Most neurological damage occurs to fetuses prior to the onset of labor. Developing a screening tool to detect this damage is one of the goals of a new fetal monitoring system developed by researchers at the University of Arkansas for Medical Sciences in Little Rock.

The high-tech device, nicknamed SARA (Squid Array for Reproductive Assessment), relies on an array of 151 sensors that detect and record extremely weak signals generated from naturally occurring magnetic fields in the body. The system provides a graph that shows the changes in fetal heart rate, brain activity, and other vital functions as well as changes in the mother’s uterus.

Over the last two decades researchers have used SQUID arrays to assess adult brain activity. The technique of recording magnetic signals from the brain is called magnetoencephalography (MEG). Signals captured by the arrays are superimposed over images produced from imaging modalities such as computed tomography and magnetic resonance to give a complete picture of the adult brain and neuromuscular system.

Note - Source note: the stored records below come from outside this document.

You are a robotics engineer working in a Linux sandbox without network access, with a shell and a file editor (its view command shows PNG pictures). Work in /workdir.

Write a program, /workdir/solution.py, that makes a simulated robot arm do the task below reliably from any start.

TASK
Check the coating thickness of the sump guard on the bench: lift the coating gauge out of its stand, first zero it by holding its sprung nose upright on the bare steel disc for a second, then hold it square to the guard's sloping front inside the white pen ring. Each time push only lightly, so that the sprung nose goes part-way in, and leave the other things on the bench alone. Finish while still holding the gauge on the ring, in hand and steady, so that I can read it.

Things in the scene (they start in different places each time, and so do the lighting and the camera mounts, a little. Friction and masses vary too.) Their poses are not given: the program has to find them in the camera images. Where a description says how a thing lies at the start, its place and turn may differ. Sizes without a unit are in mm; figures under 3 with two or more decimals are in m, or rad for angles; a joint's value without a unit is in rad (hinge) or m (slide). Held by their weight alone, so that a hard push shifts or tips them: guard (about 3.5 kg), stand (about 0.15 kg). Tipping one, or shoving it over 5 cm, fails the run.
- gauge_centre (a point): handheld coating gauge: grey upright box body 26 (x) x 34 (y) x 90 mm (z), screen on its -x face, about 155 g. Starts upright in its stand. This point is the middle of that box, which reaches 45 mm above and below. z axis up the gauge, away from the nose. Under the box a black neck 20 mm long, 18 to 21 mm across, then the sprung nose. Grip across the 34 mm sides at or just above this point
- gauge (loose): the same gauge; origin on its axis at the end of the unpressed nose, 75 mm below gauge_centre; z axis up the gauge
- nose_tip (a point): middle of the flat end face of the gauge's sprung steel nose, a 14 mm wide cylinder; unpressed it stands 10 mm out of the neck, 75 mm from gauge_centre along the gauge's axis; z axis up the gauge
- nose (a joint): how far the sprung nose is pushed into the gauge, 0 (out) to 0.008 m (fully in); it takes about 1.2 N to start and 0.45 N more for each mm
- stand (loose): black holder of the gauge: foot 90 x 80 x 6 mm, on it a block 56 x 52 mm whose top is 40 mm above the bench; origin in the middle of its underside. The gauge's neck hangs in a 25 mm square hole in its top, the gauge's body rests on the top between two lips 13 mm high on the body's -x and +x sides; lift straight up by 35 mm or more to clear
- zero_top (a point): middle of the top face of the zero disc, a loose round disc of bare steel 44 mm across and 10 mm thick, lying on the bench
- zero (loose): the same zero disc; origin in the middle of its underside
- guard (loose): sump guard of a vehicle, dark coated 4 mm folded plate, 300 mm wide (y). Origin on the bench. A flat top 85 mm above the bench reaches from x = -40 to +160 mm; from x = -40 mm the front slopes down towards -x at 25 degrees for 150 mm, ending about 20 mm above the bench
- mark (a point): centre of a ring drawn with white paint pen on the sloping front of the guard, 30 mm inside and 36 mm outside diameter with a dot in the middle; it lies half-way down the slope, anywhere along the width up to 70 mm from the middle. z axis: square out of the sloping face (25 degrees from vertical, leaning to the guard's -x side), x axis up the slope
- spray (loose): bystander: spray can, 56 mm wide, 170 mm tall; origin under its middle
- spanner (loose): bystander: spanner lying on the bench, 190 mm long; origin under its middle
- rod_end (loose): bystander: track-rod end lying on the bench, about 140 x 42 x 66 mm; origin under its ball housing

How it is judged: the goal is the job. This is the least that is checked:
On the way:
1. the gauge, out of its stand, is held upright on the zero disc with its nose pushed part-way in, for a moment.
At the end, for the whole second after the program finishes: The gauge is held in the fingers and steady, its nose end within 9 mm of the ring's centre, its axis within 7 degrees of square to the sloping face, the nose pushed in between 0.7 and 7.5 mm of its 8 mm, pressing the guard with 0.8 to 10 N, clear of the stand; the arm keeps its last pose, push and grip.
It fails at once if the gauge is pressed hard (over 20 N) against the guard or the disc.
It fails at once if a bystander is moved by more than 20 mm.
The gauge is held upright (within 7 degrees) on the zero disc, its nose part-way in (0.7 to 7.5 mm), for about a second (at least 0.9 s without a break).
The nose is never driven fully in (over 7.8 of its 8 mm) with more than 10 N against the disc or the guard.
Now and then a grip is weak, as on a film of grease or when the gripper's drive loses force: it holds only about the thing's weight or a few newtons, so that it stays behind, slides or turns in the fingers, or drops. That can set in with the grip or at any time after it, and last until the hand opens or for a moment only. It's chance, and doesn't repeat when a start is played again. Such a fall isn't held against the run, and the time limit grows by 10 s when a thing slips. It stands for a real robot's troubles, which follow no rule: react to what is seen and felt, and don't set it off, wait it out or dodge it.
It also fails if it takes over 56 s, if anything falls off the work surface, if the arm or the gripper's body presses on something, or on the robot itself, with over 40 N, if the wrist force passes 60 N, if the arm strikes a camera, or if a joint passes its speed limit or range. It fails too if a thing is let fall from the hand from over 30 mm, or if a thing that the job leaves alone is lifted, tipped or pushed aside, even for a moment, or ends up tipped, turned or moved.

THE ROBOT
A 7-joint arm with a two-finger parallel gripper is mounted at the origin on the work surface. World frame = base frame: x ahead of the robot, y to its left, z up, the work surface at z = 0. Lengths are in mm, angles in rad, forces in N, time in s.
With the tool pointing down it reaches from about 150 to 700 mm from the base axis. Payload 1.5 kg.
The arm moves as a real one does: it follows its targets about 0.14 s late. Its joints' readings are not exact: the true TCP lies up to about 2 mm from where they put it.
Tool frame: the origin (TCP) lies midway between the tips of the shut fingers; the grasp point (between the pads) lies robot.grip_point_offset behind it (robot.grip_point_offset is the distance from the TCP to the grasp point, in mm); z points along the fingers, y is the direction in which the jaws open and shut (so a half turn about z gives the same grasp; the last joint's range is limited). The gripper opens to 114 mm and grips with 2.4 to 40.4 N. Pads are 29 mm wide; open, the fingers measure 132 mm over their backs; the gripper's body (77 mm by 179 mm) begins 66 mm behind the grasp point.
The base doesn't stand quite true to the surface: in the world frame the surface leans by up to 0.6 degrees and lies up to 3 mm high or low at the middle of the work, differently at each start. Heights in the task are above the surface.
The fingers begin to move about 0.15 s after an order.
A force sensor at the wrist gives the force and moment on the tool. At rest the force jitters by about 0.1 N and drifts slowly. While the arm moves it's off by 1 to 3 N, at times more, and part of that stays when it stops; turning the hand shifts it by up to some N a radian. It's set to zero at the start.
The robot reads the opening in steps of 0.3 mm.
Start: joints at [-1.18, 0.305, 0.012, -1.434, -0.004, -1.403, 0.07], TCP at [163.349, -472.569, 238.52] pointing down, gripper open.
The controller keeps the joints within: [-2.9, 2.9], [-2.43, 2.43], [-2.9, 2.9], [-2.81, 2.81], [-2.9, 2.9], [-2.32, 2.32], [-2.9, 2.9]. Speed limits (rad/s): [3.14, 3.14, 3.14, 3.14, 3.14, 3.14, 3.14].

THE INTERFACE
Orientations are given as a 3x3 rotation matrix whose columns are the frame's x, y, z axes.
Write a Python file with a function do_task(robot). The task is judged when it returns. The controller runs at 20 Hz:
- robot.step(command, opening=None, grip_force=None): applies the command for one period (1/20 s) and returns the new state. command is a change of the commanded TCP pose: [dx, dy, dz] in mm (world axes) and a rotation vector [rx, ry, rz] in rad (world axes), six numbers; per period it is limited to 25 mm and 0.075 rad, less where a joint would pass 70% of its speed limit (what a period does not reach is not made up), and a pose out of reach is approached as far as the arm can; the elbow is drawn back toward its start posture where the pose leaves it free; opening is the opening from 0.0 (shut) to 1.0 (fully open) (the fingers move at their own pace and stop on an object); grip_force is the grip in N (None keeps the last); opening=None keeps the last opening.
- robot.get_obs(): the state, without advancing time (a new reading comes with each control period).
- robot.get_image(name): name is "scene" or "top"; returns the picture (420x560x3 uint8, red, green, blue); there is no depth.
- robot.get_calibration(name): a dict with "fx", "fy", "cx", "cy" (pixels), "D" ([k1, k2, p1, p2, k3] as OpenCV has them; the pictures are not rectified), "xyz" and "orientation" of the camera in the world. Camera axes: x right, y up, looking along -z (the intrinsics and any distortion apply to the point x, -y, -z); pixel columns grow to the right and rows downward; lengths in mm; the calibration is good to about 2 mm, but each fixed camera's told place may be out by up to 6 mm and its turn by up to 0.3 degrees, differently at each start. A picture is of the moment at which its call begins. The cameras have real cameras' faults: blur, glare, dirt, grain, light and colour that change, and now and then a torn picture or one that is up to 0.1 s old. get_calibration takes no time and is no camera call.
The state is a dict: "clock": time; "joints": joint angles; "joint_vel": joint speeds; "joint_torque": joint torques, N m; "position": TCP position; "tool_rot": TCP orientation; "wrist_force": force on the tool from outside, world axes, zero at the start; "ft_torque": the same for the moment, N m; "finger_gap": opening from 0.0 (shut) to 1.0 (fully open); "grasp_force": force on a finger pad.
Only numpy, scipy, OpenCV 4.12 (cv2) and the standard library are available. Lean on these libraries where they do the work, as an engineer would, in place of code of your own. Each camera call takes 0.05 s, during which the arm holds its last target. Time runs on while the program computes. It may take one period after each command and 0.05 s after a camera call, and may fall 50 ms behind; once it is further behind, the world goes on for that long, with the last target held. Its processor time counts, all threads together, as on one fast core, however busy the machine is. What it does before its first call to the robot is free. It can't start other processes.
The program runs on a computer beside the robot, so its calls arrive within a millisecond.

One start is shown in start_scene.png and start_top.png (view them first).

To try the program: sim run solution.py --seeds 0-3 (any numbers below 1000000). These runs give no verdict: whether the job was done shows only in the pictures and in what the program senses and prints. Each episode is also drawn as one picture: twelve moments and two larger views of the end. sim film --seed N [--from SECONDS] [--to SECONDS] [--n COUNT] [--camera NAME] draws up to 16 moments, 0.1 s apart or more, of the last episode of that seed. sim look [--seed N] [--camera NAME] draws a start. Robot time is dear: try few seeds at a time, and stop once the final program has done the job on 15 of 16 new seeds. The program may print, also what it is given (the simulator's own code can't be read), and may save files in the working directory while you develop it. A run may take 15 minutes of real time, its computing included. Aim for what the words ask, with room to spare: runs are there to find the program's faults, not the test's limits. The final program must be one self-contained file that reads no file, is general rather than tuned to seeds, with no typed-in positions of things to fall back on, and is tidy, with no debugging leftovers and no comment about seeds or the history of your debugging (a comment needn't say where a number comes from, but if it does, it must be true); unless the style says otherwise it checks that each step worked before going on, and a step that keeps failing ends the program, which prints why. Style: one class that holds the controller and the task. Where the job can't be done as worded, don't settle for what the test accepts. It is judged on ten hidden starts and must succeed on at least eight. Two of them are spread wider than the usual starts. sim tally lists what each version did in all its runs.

In their research with SARA, Dr. Curtis Lowery, director, division of Maternal-Fetal Medicine, University of Arkansas for Medical Sciences and his colleague Hari Eswaran, director of the SARA Laboratory, University of Arkansas for Medical Sciences, found that the brain and heart signal patterns of healthy fetuses are far more complex than those of fetuses with problems. They have followed 70 patients since they began their fetal MEG research in 2005. "In theory high-risk fetuses produce less complex and more predictable signals than a healthy fetus," explains Lowery. "We now have some evidence that healthy fetuses produce very complex signals."

NIBIB support has allowed the researchers to fine tune SARA’s signal processing capabilities to produce a more complete picture of maternal/fetal heart/brain activity and their relation to uterine activity. "Normally [researchers] record brain and heart activity separately and then correlate it," says Lowery. "With SARA we record both activities on the same computer system so the correlation is easier."

Tracking Brain and Heart Activity

SARA has the potential to provide an array of monitoring capabilities. For instance, the researchers have mapped fetal brain function in response to sound and light stimuli. Early results show that normal fetuses produce responses to these stimuli from a small area of the cortex while spontaneous brain activity involves the whole brain. The investigators also discovered that healthy fetuses can discriminate between two different sound frequencies while neurologically impaired fetuses cannot.

The system’s ability to track heart function has enabled the researchers to study cardiac development as well as to monitor therapeutic drug interventions. A popular drug used to treat abnormal fetal heart rhythms is administered to the mother and crosses the placenta. One of the drug’s drawbacks is widening of a critical heart interval. With SARA, clinicians can monitor the mother and fetus and, if the complication arises, quickly stop the drug.

The researchers have completed recording data on normal mothers and fetuses and have turned their attention to mothers at high risk including those with pre-eclampsia, diabetes, and those who smoke. A key goal of the project is to extract three-dimensional data for both mother and fetus using ultrasound and electrical signaling. "Ultimately we would like to combine both structural and functional information," says Eswaran. "It seems simple but it means mapping two different coordinate systems." To produce a 3D image, the researchers must develop new algorithms or mathematical formulas so that the ultrasound and electrical signals can be combined in the same spatial dimension.

Lowery notes that a SARA system will be installed in Tuebingen, Germany in 2007 and he anticipates more widespread use in the next three years as SARA gains attention in the research community. "This is a research tool with clinical applications but we need multiple applications for widespread use," he says. Other potential applications include noninvasive bladder and digestive tract studies as well as reproductive studies in nonpregnant women.

In addition to support from NIBIB, the research is supported by the National Institute of Neurological Diseases and Stoke.

References:

Eswaran H, et al., Fetal magnetoencephalography—a multimodal approach. Developmental Brain Research 154: 57-62, 2005.

Preissl H, et al., Fetal magnetoencephalography: current progress and trends. Experimental Neurology 190: S28-S36, 2004.

Researchers recorded a fetus at 36 weeks responding to sound stimuli and monitoring spontaneous brain activity. (Left): A cartoon indicates the intrauterine fetal position at the time of the study obtained using ultrasound. (Bottom left): The location of spontaneous brain activity and responses to sound are shown over SARA's 151 sensor array. (Bottom right): A color-coded map shows the magnetic field distribution for brain activity and sound response. The color-coding is based on the intensity and the direction of the magnetic fields at a given time point. Images courtesy of Hari Eswaran, University of Arkansas for Medical Sciences.